- Born: 11 January 1946 Rennes, France
- Died: 2 August 2025 (aged 79) Villejuif, France
- Occupation: Actor
- Years active: 1973–2025

= Gérard Chaillou =

French actor (1946–2025)

Gérard Chaillou (/fr/; 11 January 1946 – 2 August 2025) was a French actor.

==Life and career==
Born in Juziers on 11 January 1946, Chaillou started his career in the theatre. He was a member of the Comédie-Française from 1983 to 1985. He also appeared in notable films such as The Conquest, which covered the political rise of President Nicolas Sarkozy. His final appearance was in 2024 with Que notre joie demeure, directed by Cheyenne Carron.
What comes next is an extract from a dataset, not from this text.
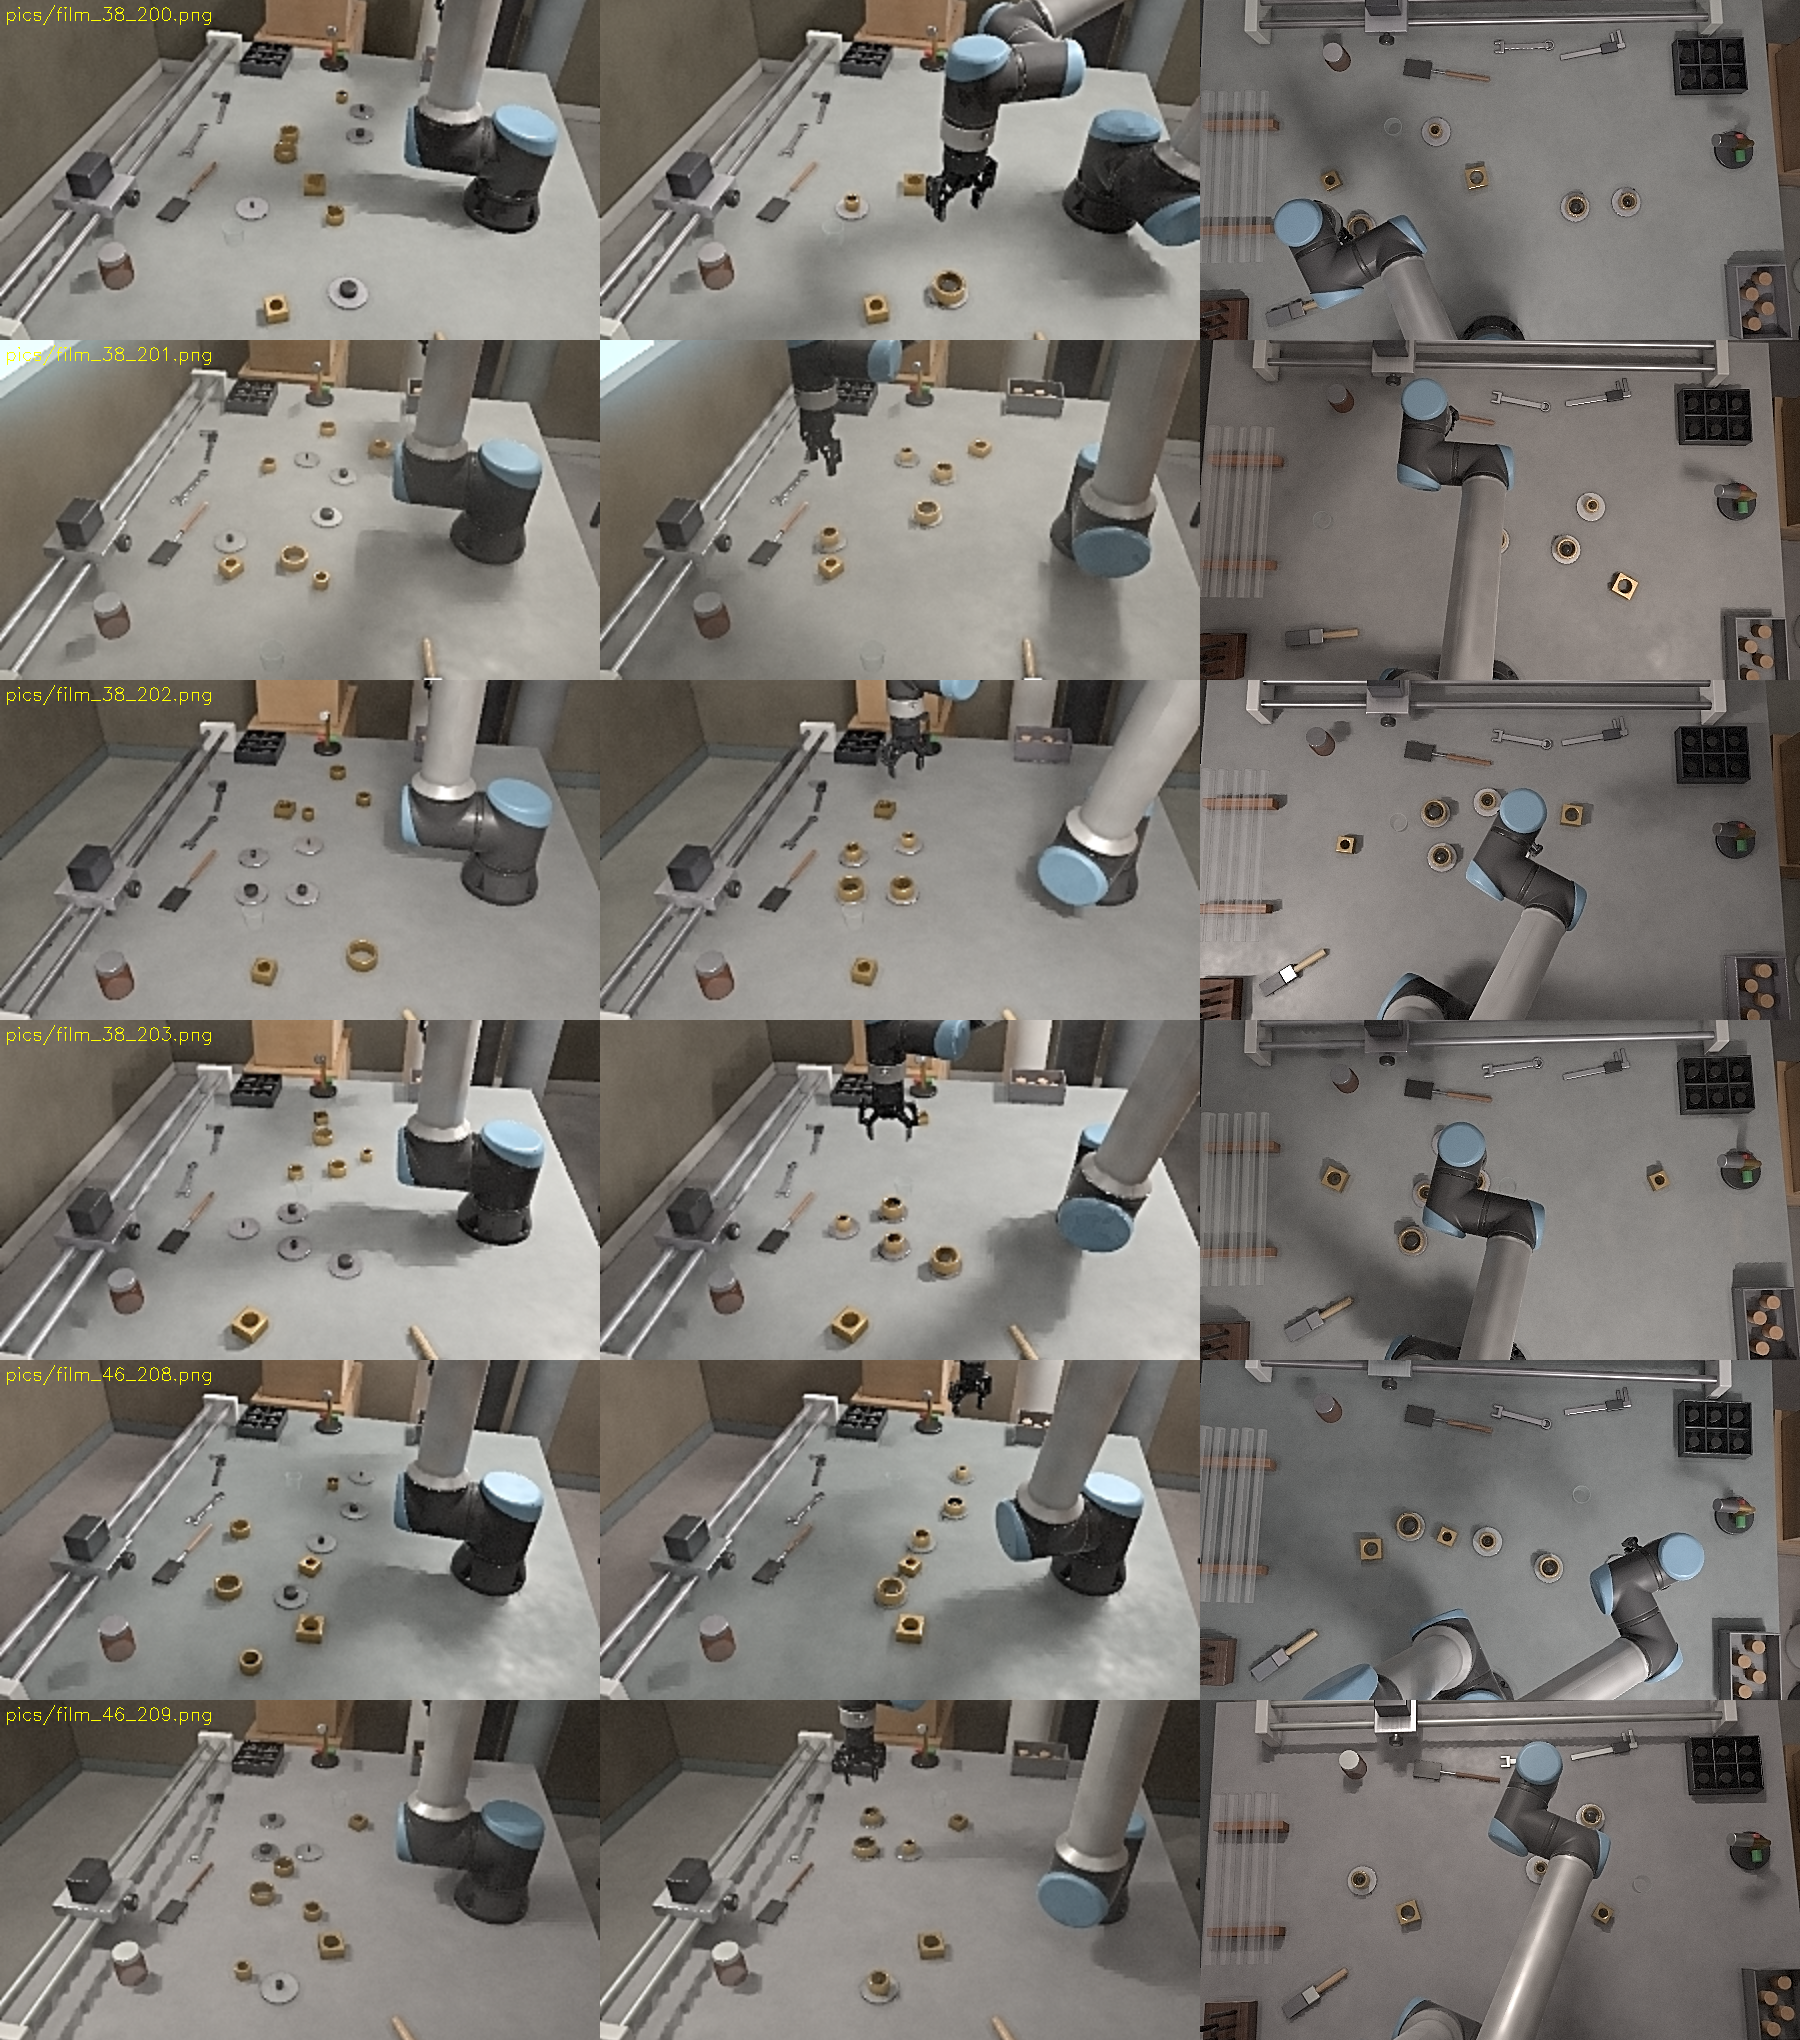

His most notable television appearance was as Jean-Guy Lacointre on Caméra Café, broadcast on M6.

Chaillou died on 2 August 2025, at the age of 79.

==Filmography==
===Cinema===
- George Who? (1973)
- Solemn Communion (1977)
- Un étrange voyage (1981)
- Diva (1981)
- Élisa (1995)
- American Cuisine (1998)
- Irene (2002)
- Michel Vaillant (2003)
- Arsène Lupin (2004)
- L'Antidote (2005)
- By the Pricking of My Thumbs (2005)
- Behind the Walls (2008)
- The Extraordinary Adventures of Adèle Blanc-Sec (2010)
- The Conquest (2011)
- The Mark of the Angels – Miserere (2013)
- An Officer and a Spy (2019)
- Super-héros malgré lui (2021)
- The Edge of the Blade (2023)

===Television===
- Les Cinq Dernières Minutes (1975)
- H (1998)
- Julie Lescaut (1999)
- Josephine, Guardian Angel (2001)
- Caméra Café (2001–2004)
- The Poisoner (2006)
- Le Grand Charles (2006)
- Scènes de ménages (2018–2025)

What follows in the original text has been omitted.